Савва Морозов | страница 56
Впрочем, это впечатление обманчиво, никакой «смены караула» в голове Морозова не происходило. Скорее, Савва Тимофеевич, примеряясь к жизненным обстоятельствам, жил в разных ритмах — то замедляясь, а то ускоряясь. Регулярная смена этих ритмов и вызывала эффект двоения — волевые качества Морозова определялись тем эмоциональным состоянием, в котором он находился.
Душевное равновесие Саввы Морозова напрямую зависело от того, отвечает ли состояние его дел внутренним запросам купца. Если дела шли в гору, это делало его жизнь наполненной, а ему самому давало мощный стимул для дальнейших действий; в жизни коммерсанта начинался период подъема. Если же дела приходили в упадок или Савва Тимофеевич запутывался в мелких, неважных занятиях — это его мучило, приводило к эмоциональному спаду, отравляло горечью внутренней пустоты. Настроение резко портилось…
А. Я. Желябужский так подметил эмоциональную переменчивость, присущую Савве Морозову: «И смена настроений… неожиданная: то светлел, то мрачнел по непонятным для окружающих причинам». Бешеная энергичность сменялась хандрой, а хандру сменял новый приступ активной деятельности.
В периоды подъема, когда Савва Тимофеевич занимался своим делом, когда дело это приносило успех и удовлетворение, он наслаждался собственной силой, радовался жизни во всех ее приятных проявлениях. Это была, если можно так выразиться, светлая, созидательная сторона жизни Саввы Тимофеевича. Но была и другая сторона — темная, разрушительная, опасная и для окружающих и, в гораздо большей мере, для самого Саввы Морозова.
Присущая многим людям, в душе Морозова эта двойственность находила особенно острое выражение. Вся его жизнь проходила в жестокой борьбе двух начал — созидательного и разрушительного. Наружу их борьба прорывалась в виде резких, на первый взгляд ничем не обоснованных перепадов настроения.
Максим Горький так описывает Морозова осенью 1902 года. Московский Художественный театр готовился к началу нового сезона, который открывался в новом здании, выстроенном трудами Саввы Тимофеевича и на его средства.

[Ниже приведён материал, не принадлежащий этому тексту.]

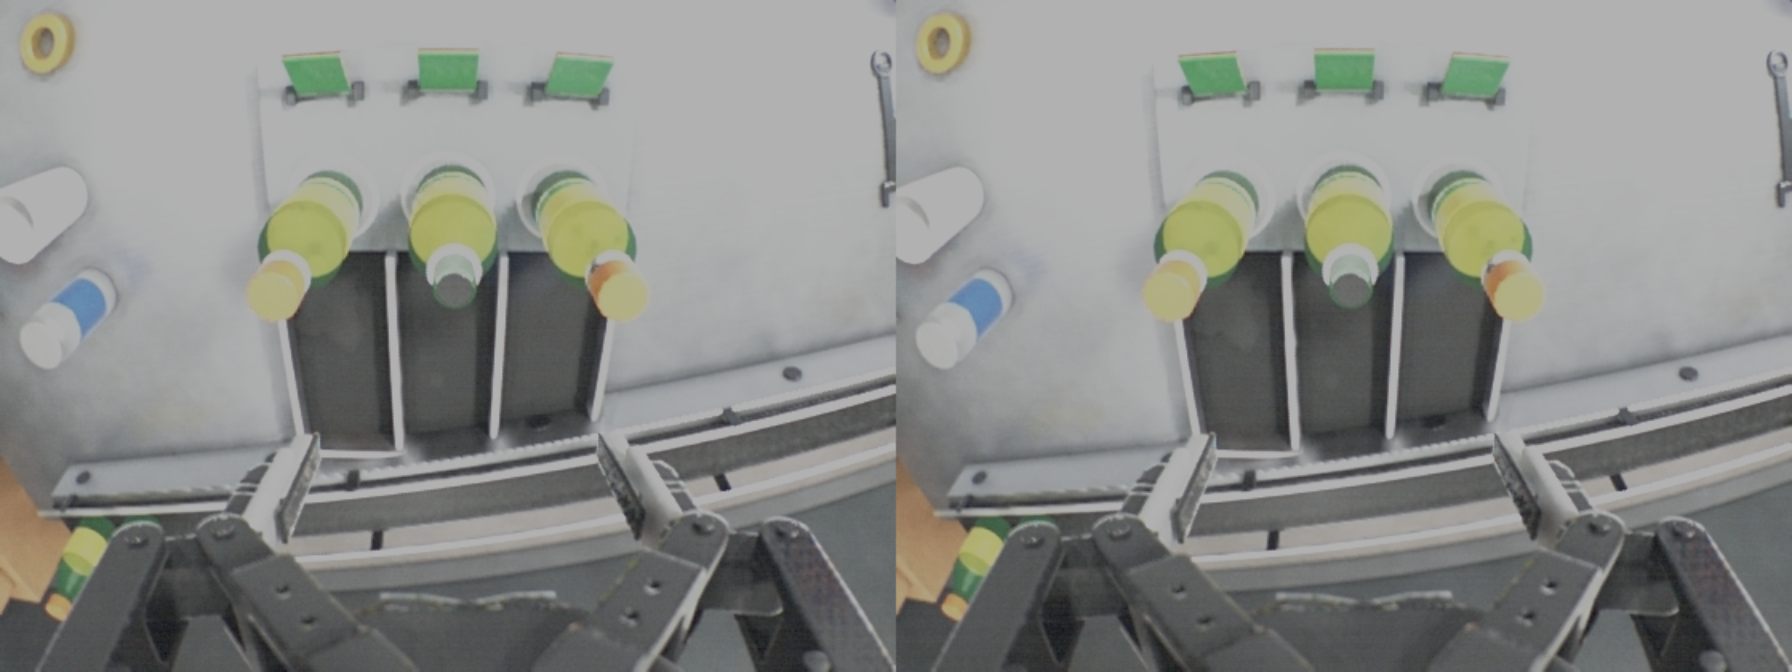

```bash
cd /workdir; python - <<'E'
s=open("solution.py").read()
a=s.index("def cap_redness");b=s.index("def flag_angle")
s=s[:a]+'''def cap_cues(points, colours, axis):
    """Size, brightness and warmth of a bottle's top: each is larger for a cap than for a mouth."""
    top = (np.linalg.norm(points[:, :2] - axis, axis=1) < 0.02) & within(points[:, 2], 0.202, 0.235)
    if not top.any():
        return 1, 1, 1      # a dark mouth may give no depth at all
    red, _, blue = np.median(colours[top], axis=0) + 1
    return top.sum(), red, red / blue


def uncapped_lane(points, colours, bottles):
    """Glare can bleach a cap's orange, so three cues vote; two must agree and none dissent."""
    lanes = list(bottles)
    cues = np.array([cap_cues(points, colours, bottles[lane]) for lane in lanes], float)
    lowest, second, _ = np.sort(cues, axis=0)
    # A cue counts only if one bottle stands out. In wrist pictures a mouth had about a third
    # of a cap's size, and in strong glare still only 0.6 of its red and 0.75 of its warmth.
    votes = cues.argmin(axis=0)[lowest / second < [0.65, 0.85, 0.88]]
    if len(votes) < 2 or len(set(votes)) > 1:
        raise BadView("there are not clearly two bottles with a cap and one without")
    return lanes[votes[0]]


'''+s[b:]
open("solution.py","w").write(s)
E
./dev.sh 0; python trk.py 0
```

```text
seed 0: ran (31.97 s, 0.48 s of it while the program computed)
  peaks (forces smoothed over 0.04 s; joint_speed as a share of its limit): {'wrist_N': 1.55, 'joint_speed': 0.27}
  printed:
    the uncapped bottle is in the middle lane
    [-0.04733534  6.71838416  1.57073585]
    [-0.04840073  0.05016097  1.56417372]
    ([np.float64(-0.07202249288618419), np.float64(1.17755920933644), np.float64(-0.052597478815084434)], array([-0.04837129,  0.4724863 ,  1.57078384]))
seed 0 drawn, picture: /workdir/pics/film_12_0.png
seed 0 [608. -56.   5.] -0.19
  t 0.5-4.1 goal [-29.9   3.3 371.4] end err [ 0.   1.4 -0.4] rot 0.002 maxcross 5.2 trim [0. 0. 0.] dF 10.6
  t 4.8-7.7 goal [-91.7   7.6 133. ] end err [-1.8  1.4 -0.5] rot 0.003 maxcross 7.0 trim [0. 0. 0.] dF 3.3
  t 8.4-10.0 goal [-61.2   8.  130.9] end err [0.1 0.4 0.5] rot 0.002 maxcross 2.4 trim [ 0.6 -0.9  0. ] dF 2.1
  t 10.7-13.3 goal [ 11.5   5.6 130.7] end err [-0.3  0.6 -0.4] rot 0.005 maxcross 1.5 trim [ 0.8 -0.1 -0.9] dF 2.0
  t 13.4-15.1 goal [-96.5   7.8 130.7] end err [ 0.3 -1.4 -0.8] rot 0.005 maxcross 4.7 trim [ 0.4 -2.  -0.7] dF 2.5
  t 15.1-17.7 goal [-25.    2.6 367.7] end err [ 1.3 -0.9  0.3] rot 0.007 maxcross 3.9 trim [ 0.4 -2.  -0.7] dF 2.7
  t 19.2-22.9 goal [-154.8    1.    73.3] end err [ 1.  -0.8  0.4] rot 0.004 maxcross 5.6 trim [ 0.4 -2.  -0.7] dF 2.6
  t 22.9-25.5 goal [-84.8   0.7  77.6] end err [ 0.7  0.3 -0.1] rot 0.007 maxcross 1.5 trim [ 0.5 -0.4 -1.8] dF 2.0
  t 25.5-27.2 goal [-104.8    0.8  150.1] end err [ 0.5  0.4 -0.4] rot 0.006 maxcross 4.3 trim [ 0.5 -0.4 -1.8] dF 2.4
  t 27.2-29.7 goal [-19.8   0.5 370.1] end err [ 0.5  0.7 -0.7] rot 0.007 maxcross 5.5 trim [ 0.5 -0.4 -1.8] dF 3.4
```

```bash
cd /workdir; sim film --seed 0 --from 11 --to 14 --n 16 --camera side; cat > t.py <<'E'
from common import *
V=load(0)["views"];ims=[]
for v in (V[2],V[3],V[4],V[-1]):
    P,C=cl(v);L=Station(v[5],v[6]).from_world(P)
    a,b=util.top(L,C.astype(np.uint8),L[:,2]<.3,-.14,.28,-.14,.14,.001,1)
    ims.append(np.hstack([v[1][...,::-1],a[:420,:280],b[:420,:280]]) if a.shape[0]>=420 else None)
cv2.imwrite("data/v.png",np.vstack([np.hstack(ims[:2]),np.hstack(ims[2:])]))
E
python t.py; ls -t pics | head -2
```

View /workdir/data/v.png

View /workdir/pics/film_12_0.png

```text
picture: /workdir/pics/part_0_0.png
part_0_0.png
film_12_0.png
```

Это был звездный час Морозова: «Глаза его блестели весело, ласково, крепкое тело перекатывалось по сцене легко, непрерывно звучал командующий голос, не теряясь в гулкой суете работы, в хаосе стука топоров, в криках рабочих. Быстрота четких движений этого человека говорила о его энергии, о здоровье». Тот же Горький дает совсем иные описания Морозова — когда тот пресыщался жизнью и впадал в апатию. «Я замечал, что иногда он подчиняется настроению угрюмой неприязни к людям.